Да я твоему папке всю двадцатку буду должен, если от тебя откажусь. Так и протаскались вдвоем месяц, пока у Саши не стало получаться. А тут и заказ большой свалился в коттеджном поселке рядом с городом. Сделайте все за неделю, хоть ночуйте тут, вон матрас надувной, вода, газ, электричество. И мы ночевали, вечерами цедили пиво под звездами, закинув в него мяту с соседнего участка. Прыснул Сашин смешок: «мохито», – повеяло морем и хитином. Окрестная степь, покрытая наростами новых домов, гудела от ветра. Будто невзначай, шутки ради, Саша вытягивает свои длинные, свежим загаром занявшиеся ноги поверх моих ступней. От тяжести этой невесомой, со смертью жены забытой, от бесстыжих смешков, от всего скотства происходящего перед глазами пылали звезды. «Ну и шельму ты вырастил, Арсен», – только и успел подумать, как Саша уже передо мной на коленях. На рассвете повел в поле, кутал в курточку, целовал мурашками покрытый загривок.
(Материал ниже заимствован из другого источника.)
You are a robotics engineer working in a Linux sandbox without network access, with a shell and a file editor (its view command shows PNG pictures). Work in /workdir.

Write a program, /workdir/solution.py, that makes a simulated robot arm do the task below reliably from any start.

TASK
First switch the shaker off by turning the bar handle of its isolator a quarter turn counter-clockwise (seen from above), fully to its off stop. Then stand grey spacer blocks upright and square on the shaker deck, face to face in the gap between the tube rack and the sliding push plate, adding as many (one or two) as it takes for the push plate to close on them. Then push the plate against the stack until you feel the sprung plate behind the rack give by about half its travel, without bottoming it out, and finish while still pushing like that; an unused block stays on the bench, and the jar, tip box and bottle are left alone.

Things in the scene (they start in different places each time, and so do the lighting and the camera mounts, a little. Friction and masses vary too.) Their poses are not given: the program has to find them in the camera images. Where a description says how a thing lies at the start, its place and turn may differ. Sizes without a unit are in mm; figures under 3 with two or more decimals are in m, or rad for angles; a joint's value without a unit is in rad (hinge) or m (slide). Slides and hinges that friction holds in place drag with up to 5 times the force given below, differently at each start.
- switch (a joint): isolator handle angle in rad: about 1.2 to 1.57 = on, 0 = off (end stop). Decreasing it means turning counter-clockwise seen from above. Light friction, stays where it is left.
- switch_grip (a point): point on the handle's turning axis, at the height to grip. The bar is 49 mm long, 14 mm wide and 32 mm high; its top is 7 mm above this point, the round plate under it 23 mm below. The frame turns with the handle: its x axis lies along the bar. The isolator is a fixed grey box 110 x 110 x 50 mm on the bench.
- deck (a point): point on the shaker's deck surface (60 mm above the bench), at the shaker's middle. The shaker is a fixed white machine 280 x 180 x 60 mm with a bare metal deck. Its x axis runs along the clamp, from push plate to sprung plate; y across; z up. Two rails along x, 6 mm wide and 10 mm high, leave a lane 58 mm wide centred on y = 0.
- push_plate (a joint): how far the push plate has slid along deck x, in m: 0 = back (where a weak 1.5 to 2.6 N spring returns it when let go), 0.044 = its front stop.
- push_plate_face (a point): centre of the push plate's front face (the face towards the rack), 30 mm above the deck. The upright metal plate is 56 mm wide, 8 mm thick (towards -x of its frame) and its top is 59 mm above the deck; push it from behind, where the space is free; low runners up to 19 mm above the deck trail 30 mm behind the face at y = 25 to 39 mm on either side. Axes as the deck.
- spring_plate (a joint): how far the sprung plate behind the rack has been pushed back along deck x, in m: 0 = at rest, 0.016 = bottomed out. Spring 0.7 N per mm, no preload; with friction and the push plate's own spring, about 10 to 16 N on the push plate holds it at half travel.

Саше бы подружиться с Леной, моей дочкой. Ей тринадцать, копия матери, живет у тещи. Та исправно науськивает, как содрать с меня побольше, а я и плюнул давно – все ж с бабушкой лучше, чем у меня. Вкус у Лены изящный, думает в худучилище поступать, как я когда-то. Потом вышку на философском получил. Эх, порочная молодость гуманитариев, сгинула, уплыла. Женился, ребенка сделал, пошел в шпаклевщики. Социально приемлемая наклонная. И только изредка, как испарина на лбу, пробегала тень настоящего – закатное пожарище, изящное запястье, смерть, чума.
Двенадцать лет прошли в этом тумане, тупел, заливал глаза. Когда-то тонкая моя Людмила грубела, вертлявая ее, живая манера занимать пространство собой превращалась в обглоданную временем кость. Вместо саламандры в руках оказалась дряхлеющая наседка, во всех своих бедах давно и крепко винившая меня. Невозможные вечера в одной квартире – жена смотрит мелодрамы в большой комнате, дочка притихла в маленькой, я допиваю второй литр пива на кухне. Прикидывая, выдержит ли дверца антресолей вес моего тела, отрубаюсь под глупое телешоу. Просыпаюсь от тычка в бок, Людмила корчит мину – дело к полуночи, пора спать. Пыхчу на ней минут пять. Те глаза, что когда-то меня обожали, теперь изучают подтеки на потолке – год, два, три назад в ее день рождения нас залили соседи, все это время я обещаю заняться ремонтом в следующее воскресенье. По полгода кряду Людмила пропадает у тетки в Хабаровске. Тетка старая и обещает оставить трехкомнатную квартиру, на которую мы у себя на юге возьмем однушку для Лены. В эти полгода дочка ест дошираки, я стучусь к соседке, у которой муж в море. Когда он возвращается, приходит ко мне с ромом и байками про баб. Людмила возвращается только с упреками.
И черт ее дернул тявкать под руку, когда я рубил на куски, годные к заморозке, добрую баранью тушу. Все вышло как-то очень быстро, отточенно, скучно. Может, потому что человеческого в Людмиле и не осталось больше, у меня было чувство, что я всего лишь разорвал оболочку и выпустил дух. Никакие ужасные убийства с особой жестокостью ко мне и не липли. Мир отреагировал сходно – на третий день объявили поиск, искали, не нашли. Полиции было как-то плевать, покопались для виду. Лена, конечно, плакала, ну и я плакал, куда ж без того. Там, где Людмила сейчас, она снова невеста и повторяет бессмертное и вечное «да». И никакое мясо с червями тут ни при чем, никак не возьму в толк, о чем вы все говорите.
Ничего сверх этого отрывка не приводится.